La base logistica principale è il Rifugio Revolto, raggiungibile in auto a 1.336 metri, a Selva di Progno. Ha una storia densa: aperto come osteria nel 1866, esattamente sul confine tra il Lombardo-Veneto e l’Austria, era tappa fissa dei contrabbandieri che introducevano illegalmente sale, tabacco e altri generi soggetti a dazio. Da qui si sale a piedi al Rifugio Scalorbi, a 1.767 metri tra Veneto e Trentino — circa un’ora e mezza di cammino in un ambiente sempre più isolato. È la zona ideale per chi cerca trekking con pernottamento in rifugio in un contesto davvero montano, lontano dai circuiti più frequentati.
Per chi vuole sentire concretamente il passaggio tra Lessinia e Carega, esiste un percorso di collegamento: un anello di circa 10,5 chilometri che parte da Dogana Vecchia (1.150 m), attraversa la Foresta di Giazza, sale al Lago Secco, tocca Malga Campobrun — dove le marmotte segnalano l’inizio dell’ambiente alpino vero — e arriva al Rifugio Scalorbi con vista sulle Piccole Dolomiti.
Info pratiche Carega
Accesso: Selva di Progno (VR) per il Rifugio Revolto. Poi a piedi verso Scalorbi (1h30′-2h).
Difficoltà: media.
Stagione: maggio-ottobre.
Info: rifugio-revolto.com, rifugioscalorbi.com
Monte Baldo: la dorsale che guarda tutto
Il Monte Baldo vale una gita: è probabilmente la parte più scenografica della montagna veronese, e la ragione è immediata: è una lunga dorsale oltre i 2.000 metri che guarda da un lato le Alpi e dall’altro il Lago di Garda. Una combinazione visiva difficile da trovare altrove nell’arco prealpino.

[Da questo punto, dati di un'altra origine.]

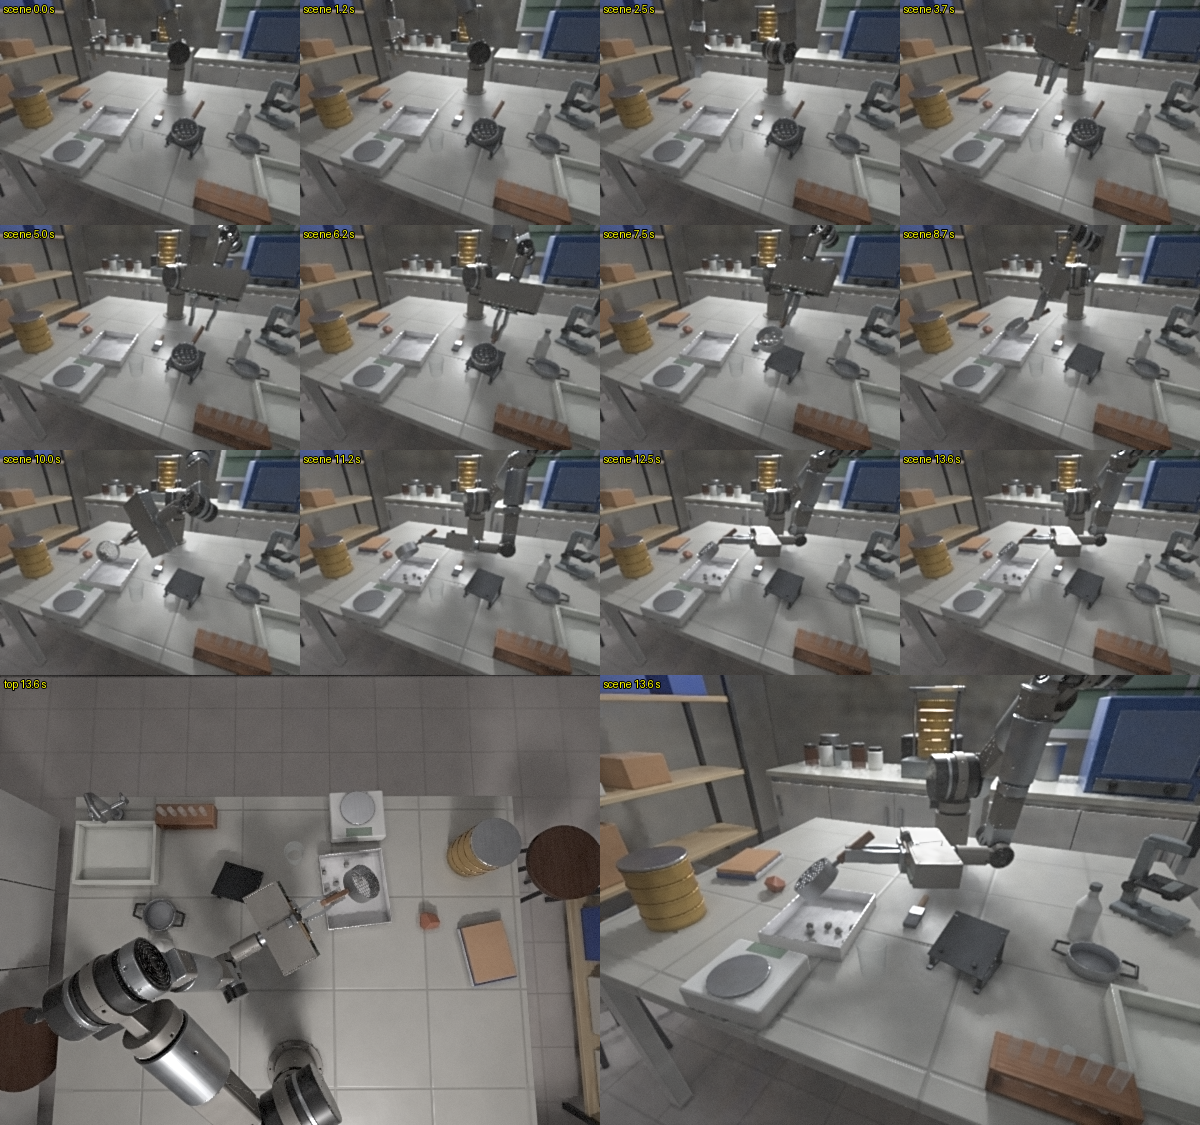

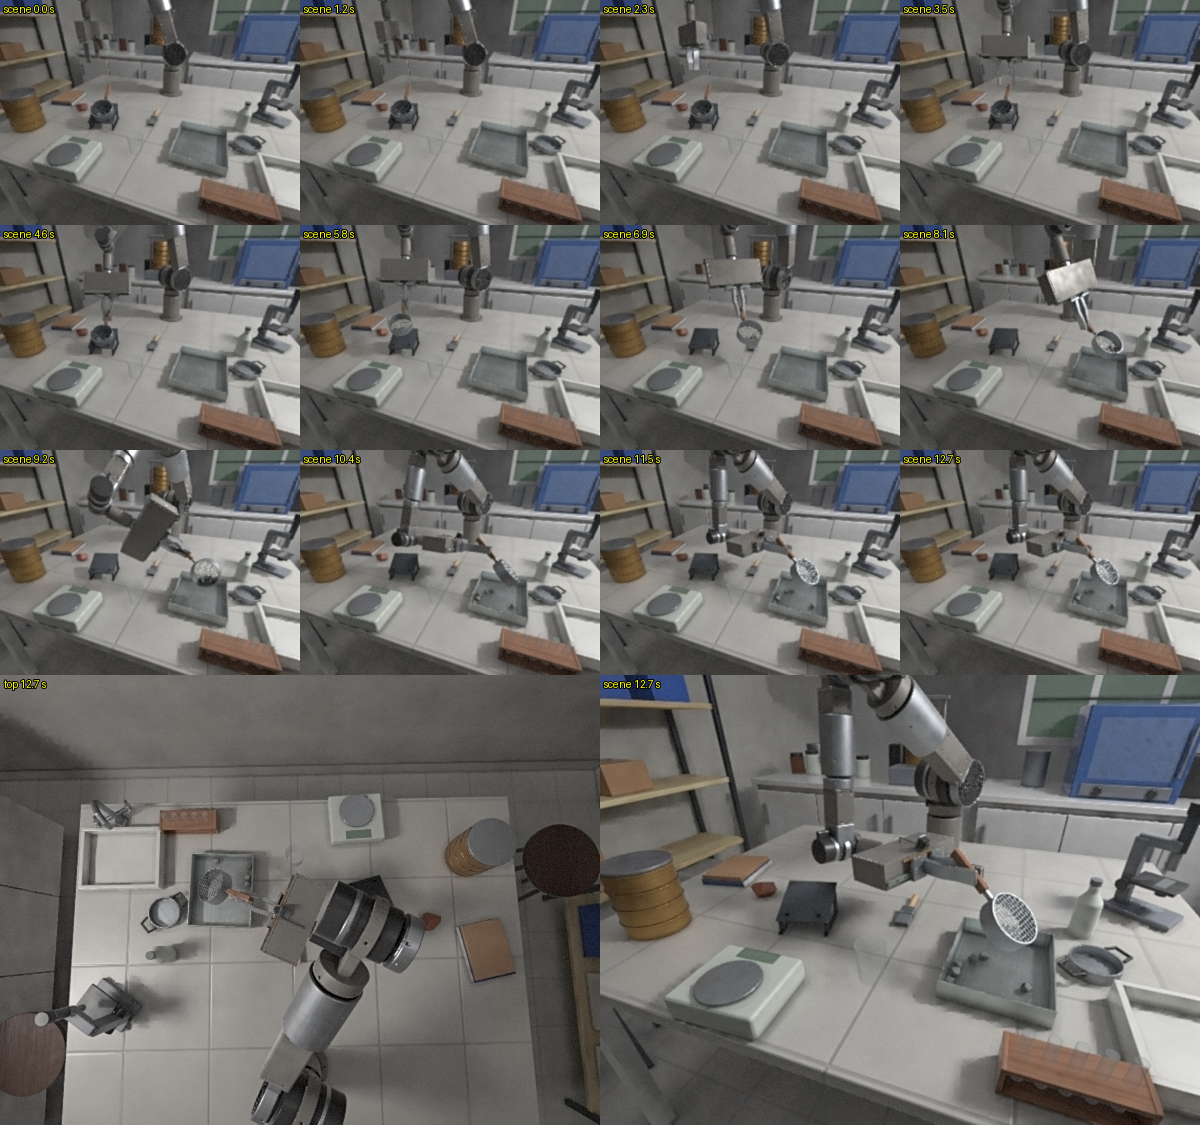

Le opzioni di accesso sono varie. Il Rifugio Novezzina a Ferrara di Monte Baldo si raggiunge in auto. Il Rifugio Chierego a Brenzone sul Garda, a quasi 2.000 metri, è il punto d’arrivo di un’escursione da Prada Alta o da San Zeno di Montagna — circa due ore su sentiero regolare — oppure in seggiovia da Malcesine con la Funivia Prada-Costabella, poi un traverso a piedi di un’ora. Da lì si può proseguire lungo la cresta fino al Rifugio Telegrafo, il più esposto e il più alto, con uno dei panorami più ampi dell’intero arco prealpino veneto. Nel 2025, a 150 anni dalla fondazione del CAI Verona, il rifugio viene re-intitolato — come già nel giorno dell’inaugurazione storica del 26 settembre 1897 — a Francesco Calzolari e Giovanni Pona, botanici e pionieri della promozione del Monte Baldo nel mondo. I due rifugi possono diventare un’unica escursione ad anello: il trekking in cresta del Baldo è tra i più spettacolari dell’arco prealpino veneto.
Info pratiche Monte Baldo
Accesso: Funivia Prada-Costabella da Malcesine (VR), oppure in auto verso Ferrara di Monte Baldo. Difficoltà: facile-media a seconda del percorso. Stagione: giugno-ottobre. Info: rifugiochierego.it, rifugiotelegrafo.it, prada-costabella.it
Come organizzare il viaggio
Le tre aree sono indipendenti e ognuna merita almeno una giornata, meglio due se si include il pernottamento in rifugio. Si possono visitare in qualsiasi ordine a seconda della stagione e dell’esperienza. Un criterio di massima: la Lessinia per chi inizia, il Carega per chi vuole qualcosa di più alpino, il Baldo per chi non vuole rinunciare al panorama.
Il punto di riferimento per l’intera provincia montana è destinationveronagarda.it.